Я: Вы понимаете, что у вас с памятью что-то не то, но…
С.: Да, она не работает на сто процентов, но нам она не очень-то и нужна – не хватало всего нескольких ударов. Анализ показал, что не хватает то ли C, то ли C09. Дениза [его первая жена] привела меня сюда к доктору. Опять забыл, как его зовут? Доктор Солмс или как-то так. И он сделал что-то вроде пересадки сердца, и теперь оно работает замечательно, не пропускает ни одного удара.
Я: Вы понимаете, что не все в порядке. Недостает каких-то воспоминаний, и, разумеется, это вас тревожит. Вы надеетесь, что я смогу это исправить, как другие врачи исправили ваши проблемы с зубами и сердцем. Но вы так сильно этого хотите, что вам трудно признать, что проблема еще не решена.
С.: О, понятно. Да, голова не работает на сто процентов. (Трогает голову.) Я ушиб ее. Ушел с поля на несколько минут. Но теперь все хорошо. Думаю, мне не стоит возвращаться. Но вы же меня знаете; я не люблю болеть. Так что я обратился к Тиму Ноуксу [известный спортивный врач из ЮАР] – потому что, знаете, у меня есть страховка, так что почему бы не воспользоваться, не сходить к лучшему доктору, – и он сказал: «Отлично, продолжай играть».
На этом месте я прерву описание этого эпизода. Упомянутые выше чисто когнитивные расстройства, связанные с поиском и проверкой воспоминаний, тут различить достаточно легко.
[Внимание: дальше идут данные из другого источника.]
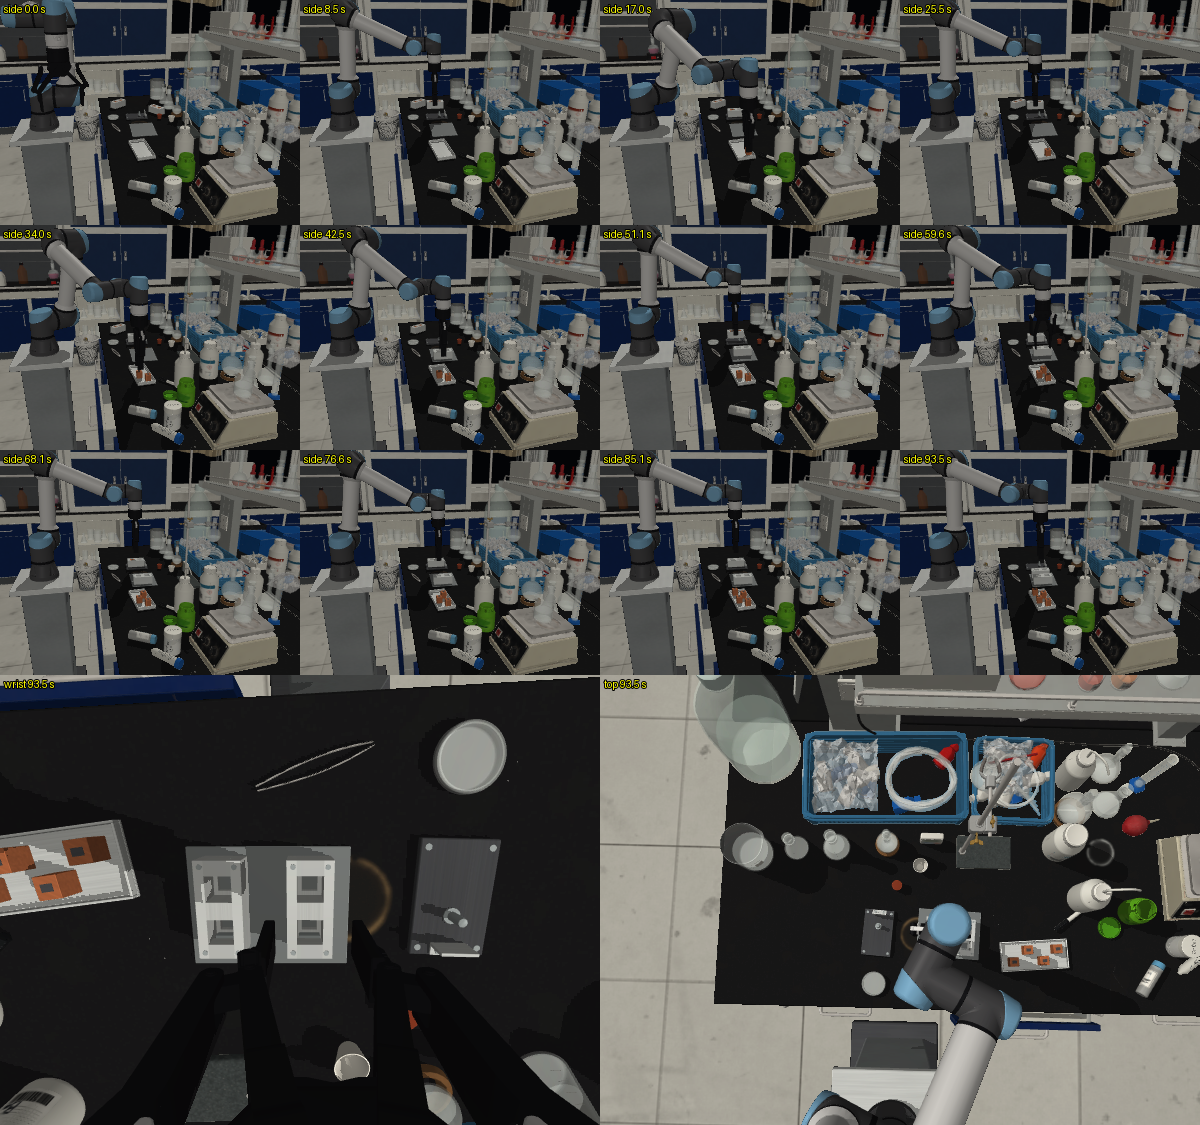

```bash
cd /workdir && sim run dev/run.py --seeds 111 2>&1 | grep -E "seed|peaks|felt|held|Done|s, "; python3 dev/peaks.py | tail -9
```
Когда С. увидел, как я вхожу в приемную перед десятым по счету сеансом, мое появление вызвало у него рой ассоциаций, которые были связаны с врачами, с его головой, утерей памяти, хирургическими операциями и тому подобным. Но в каждом из этих случаев он извлекал не в точности то целевое воспоминание, которое искал; вместо этого у него всплывали близкие к ним по смыслу воспоминания, лежащие в тех же широких семантических категориях, что и целевые, но смещенные во времени и пространстве. Так, образ доктора вызвал ассоциации, связанные с нейрохирургом и знаменитым спортивным врачом, а не с целью – мной; мысль о голове навела на воспоминание о сотрясении мозга вместо опухоли мозга; «потеря памяти» вызвала образ картриджа вместо амнезии; хирургические вмешательства ассоциировались с прежними стоматологическими и кардиологическими операциями вместо недавней операции на мозге, и так далее. Столь же легко увидеть недостаточную степень проверки: С. слишком легко принимал ошибочные воспоминания за истинные. Наглядный пример этому – он ощущал себя 20-летним студентом на поле для игры в регби (вопреки всем свидетельствам, опровергающим это). Равно как и его убеждение, что он не уезжал из Йоханнесбурга.